Down syndrome can be diagnosed in pregnancy by diagnostic tests such as amniocentesis or chorionic villi sampling (CVS). These are considered optional tests during pregnancy which means that it is your choice whether or not to have this testing. It is recommended that women considering testing speak with a genetic counselor to review their risks and to discuss risks and benefits of these procedures before making their decision about testing
The results of amniocentesis and CVS will give you a picture of the fetus’s chromosomes and the diagnosis of Down syndrome is very straightforward. Infants with Down syndrome have an extra number 21 chromosome for a total of 47 chromosomes rather than 46.
An ultrasound, also know as a sonogram, is a test done during pregnancy which uses sound waves to generate a picture or image of the fetus. Occasionally, but not always, infants with Down syndrome show signs on an ultrasound that can make your doctor suspect that the fetus may have Down syndrome.
Some of these signs seen on an ultrasound include:
- a decrease in femur length (a bone in the leg)
- an increase in the skin behind the neck (called nuchal translucency)
- choroid plexus cysts (cysts in a section of the brain that produces spinal fluid
- heart defects
- gastrointestinal defects
While any of these signs may make your doctor suspicious, Down syndrome cannot be diagnosed based on ultrasound findings alone. These findings simply suggest that there is a slightly higher risk that the fetus may have Down syndrome and your doctor will recommend that your consider having an amniocentesis or CVS to confirm the diagnosis.
Maternal serum screening tests
Because a mother and her fetus share a circulation system, it is possible to look for certain substances made by the fetus in the mom’s bloodstream. By measuring the amount of these substances at a specific point in pregnancy, it is possible to estimate the risk for the baby to have Down syndrome. There are now numerous different maternal serum screening tests some of which are done in the first trimester and some of which are done in the second trimester. A relatively new form of screening is called integrated screening. This screening test uses a combination of maternal serum screening and ultrasound to generate a estimate of the chance for the baby to have Down syndrome.

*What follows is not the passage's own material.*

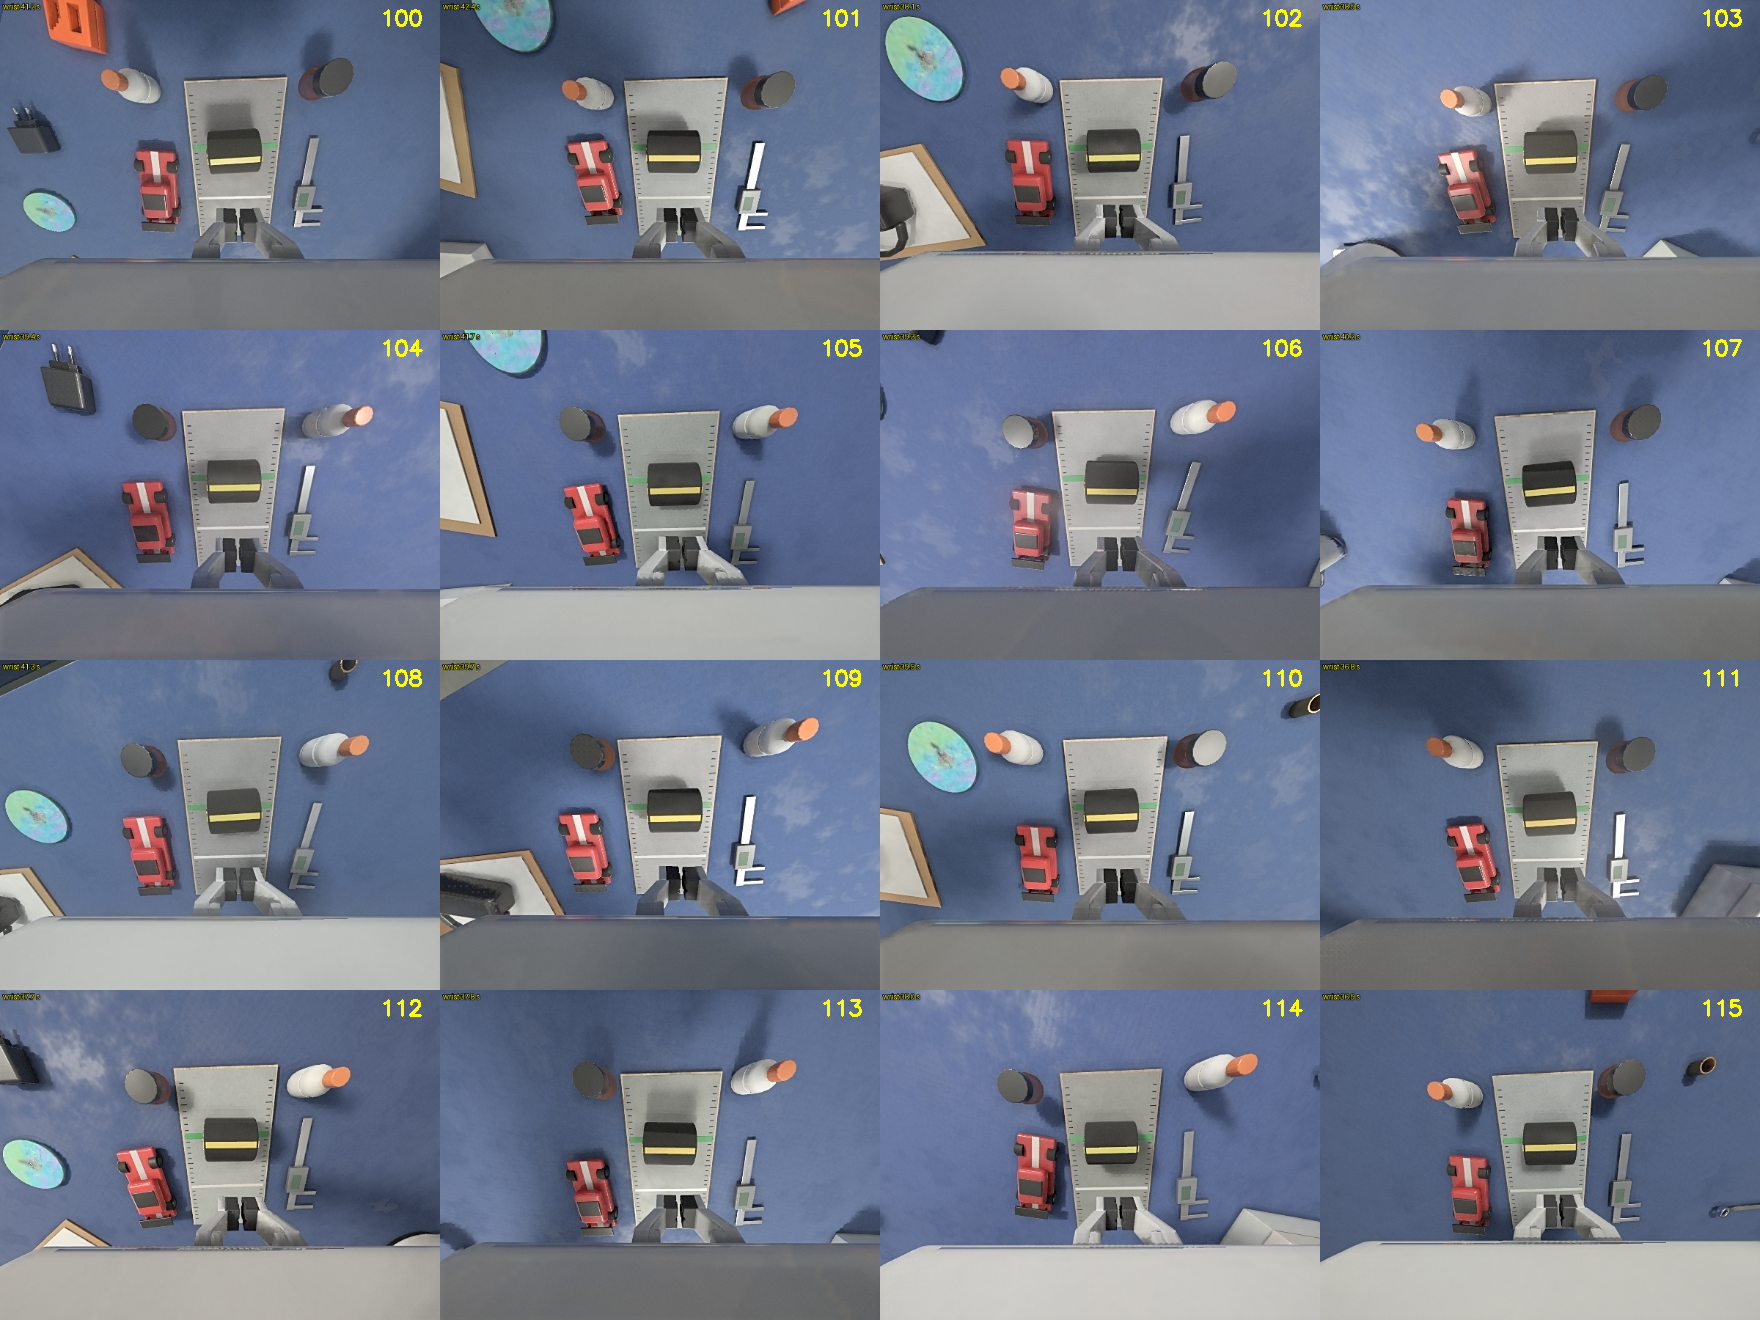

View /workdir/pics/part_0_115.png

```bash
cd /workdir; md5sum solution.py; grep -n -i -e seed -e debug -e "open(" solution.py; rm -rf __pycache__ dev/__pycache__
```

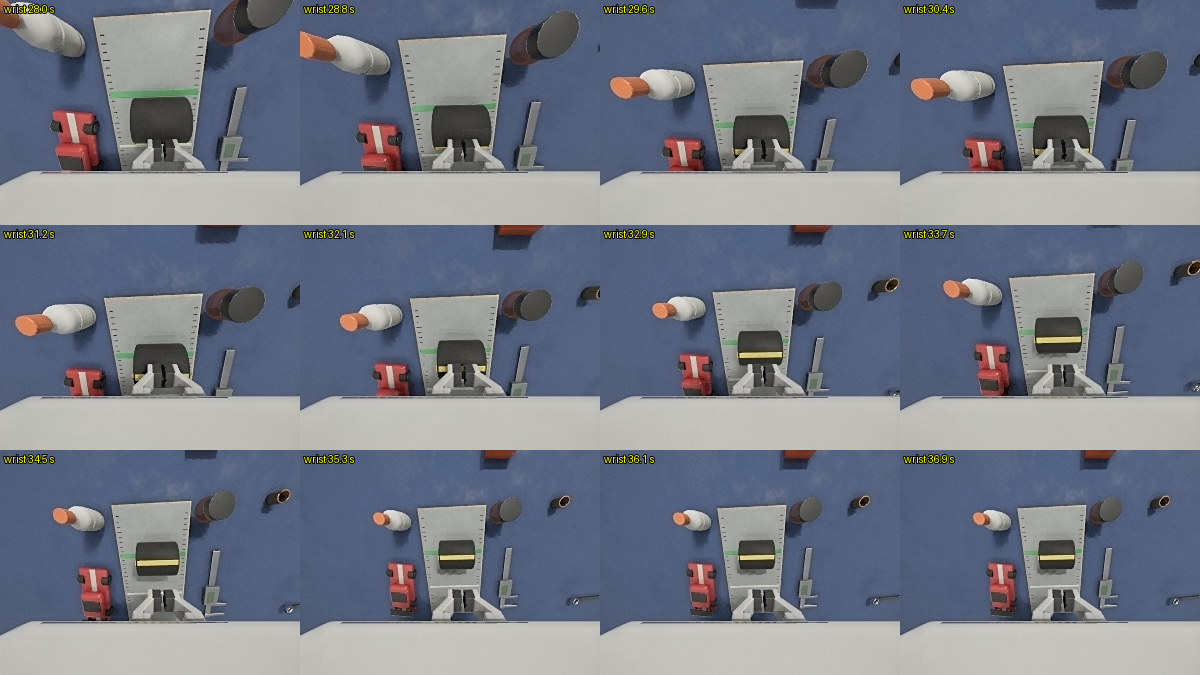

It is important to remember that screening tests cannot tell for sure if your baby has Down syndrome. The test results simply indicate if your risk is higher than someone else your age. If your screening test is positive, it simply means your risk of having a baby with Down syndrome is higher than other women your age. But even with a positive screening test, most women will have babies without Down syndrome. Conversely, a negative screening means that the chance of Down syndrome is low but not zero. It doesn't guarantee a baby without Down syndrome. It is up to each woman to decide which approach - screening, diagnostic testing or no testing at all - is right for her.
National Institute of Child Health and Human Development (NICHD), Facts about Down Syndrome. 2008.
Newberger, D., Down Syndrome: Prenatal Risk Assessment and Diagnosis. American Family Physician. 2001.